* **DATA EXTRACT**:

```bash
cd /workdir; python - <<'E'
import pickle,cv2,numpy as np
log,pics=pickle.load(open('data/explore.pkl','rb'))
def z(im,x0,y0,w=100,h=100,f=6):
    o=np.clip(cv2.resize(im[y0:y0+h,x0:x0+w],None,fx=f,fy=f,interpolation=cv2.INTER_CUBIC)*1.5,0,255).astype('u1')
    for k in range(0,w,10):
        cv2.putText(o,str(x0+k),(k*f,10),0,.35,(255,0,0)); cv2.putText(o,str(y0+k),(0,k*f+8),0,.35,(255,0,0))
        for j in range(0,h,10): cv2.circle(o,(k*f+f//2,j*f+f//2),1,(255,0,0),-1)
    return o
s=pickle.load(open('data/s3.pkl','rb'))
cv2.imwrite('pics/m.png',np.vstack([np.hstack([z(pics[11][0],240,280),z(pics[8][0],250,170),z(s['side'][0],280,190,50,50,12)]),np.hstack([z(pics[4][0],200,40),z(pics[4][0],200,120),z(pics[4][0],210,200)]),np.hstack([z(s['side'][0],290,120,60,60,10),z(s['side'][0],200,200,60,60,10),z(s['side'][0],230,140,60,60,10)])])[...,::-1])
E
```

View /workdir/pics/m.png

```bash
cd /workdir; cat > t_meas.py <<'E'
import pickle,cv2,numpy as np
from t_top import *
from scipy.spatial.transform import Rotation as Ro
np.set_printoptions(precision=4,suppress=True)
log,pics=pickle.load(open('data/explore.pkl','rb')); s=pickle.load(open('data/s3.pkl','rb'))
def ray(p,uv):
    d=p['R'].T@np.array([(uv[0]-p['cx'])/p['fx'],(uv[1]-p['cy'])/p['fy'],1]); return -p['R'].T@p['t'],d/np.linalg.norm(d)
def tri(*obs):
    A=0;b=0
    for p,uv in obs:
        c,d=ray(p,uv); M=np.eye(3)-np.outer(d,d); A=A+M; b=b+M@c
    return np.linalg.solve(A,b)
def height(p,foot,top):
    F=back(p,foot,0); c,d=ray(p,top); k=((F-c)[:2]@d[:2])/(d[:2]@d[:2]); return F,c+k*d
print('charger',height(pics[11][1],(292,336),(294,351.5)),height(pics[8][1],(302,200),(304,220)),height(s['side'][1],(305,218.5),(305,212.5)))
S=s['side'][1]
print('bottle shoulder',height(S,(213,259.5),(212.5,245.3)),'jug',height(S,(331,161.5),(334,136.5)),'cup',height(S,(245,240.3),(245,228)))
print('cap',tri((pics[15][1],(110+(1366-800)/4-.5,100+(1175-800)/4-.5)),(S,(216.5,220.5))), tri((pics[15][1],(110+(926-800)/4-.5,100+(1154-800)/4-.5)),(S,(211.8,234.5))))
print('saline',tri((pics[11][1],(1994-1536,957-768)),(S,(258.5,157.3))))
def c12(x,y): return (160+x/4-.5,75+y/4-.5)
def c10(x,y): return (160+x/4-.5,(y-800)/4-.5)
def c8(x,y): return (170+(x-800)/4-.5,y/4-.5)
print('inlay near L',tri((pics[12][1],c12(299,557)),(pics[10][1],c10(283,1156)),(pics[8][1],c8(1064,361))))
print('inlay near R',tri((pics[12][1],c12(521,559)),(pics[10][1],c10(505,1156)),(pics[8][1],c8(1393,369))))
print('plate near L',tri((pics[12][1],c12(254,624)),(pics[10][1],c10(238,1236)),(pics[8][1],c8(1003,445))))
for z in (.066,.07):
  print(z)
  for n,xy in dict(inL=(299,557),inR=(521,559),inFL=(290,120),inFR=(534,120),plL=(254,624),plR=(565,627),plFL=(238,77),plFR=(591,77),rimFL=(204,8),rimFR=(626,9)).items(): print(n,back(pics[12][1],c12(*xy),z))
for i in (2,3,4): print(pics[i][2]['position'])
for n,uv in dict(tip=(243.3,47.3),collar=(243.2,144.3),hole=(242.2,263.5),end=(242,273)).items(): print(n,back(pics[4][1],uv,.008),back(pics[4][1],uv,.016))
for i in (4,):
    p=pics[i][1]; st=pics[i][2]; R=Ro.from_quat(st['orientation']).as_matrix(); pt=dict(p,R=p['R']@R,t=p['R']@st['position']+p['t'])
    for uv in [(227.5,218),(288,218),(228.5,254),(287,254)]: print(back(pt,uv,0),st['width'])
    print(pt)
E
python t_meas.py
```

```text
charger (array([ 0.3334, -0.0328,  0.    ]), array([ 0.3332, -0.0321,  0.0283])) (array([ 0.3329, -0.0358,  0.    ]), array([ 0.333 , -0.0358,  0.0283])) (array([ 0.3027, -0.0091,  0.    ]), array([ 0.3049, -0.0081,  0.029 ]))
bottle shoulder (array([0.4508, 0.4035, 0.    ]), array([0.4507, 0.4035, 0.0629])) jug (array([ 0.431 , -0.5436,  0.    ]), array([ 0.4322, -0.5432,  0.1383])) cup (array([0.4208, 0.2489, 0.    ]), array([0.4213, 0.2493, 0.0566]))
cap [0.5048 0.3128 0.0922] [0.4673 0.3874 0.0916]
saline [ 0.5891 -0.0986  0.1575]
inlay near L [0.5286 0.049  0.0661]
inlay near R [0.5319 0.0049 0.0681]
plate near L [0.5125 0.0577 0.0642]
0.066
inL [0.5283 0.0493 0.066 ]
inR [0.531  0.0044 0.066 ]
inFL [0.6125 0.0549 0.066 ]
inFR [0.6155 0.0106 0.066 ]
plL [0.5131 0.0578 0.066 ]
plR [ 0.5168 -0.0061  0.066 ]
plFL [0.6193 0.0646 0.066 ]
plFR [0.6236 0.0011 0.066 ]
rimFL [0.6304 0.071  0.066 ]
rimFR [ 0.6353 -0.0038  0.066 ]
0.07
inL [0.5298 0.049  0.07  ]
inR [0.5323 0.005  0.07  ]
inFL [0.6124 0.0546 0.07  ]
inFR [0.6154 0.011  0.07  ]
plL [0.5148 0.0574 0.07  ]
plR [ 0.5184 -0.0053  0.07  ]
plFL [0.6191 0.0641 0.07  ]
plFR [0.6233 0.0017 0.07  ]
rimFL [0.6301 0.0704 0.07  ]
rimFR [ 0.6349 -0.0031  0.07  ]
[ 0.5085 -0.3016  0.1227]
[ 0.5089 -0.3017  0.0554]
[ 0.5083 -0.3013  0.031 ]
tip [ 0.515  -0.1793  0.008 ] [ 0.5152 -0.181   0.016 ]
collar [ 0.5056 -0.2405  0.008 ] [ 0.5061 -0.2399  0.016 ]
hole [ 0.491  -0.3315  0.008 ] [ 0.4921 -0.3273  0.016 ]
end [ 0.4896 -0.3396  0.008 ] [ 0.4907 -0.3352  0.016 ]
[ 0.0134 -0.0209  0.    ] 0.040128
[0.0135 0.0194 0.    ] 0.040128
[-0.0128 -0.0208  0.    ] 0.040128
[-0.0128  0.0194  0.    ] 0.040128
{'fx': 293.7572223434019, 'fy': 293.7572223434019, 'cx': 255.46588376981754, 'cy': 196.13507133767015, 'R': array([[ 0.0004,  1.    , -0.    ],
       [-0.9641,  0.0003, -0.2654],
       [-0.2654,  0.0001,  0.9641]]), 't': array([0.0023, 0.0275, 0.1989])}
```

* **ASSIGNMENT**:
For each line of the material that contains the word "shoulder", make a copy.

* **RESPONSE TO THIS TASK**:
print('bottle shoulder',height(S,(213,259.5),(212.5,245.3)),'jug',height(S,(331,161.5),(334,136.5)),'cup',height(S,(245,240.3),(245,228)))
bottle shoulder (array([0.4508, 0.4035, 0.    ]), array([0.4507, 0.4035, 0.0629])) jug (array([ 0.431 , -0.5436,  0.    ]), array([ 0.4322, -0.5432,  0.1383])) cup (array([0.4208, 0.2489, 0.    ]), array([0.4213, 0.2493, 0.0566]))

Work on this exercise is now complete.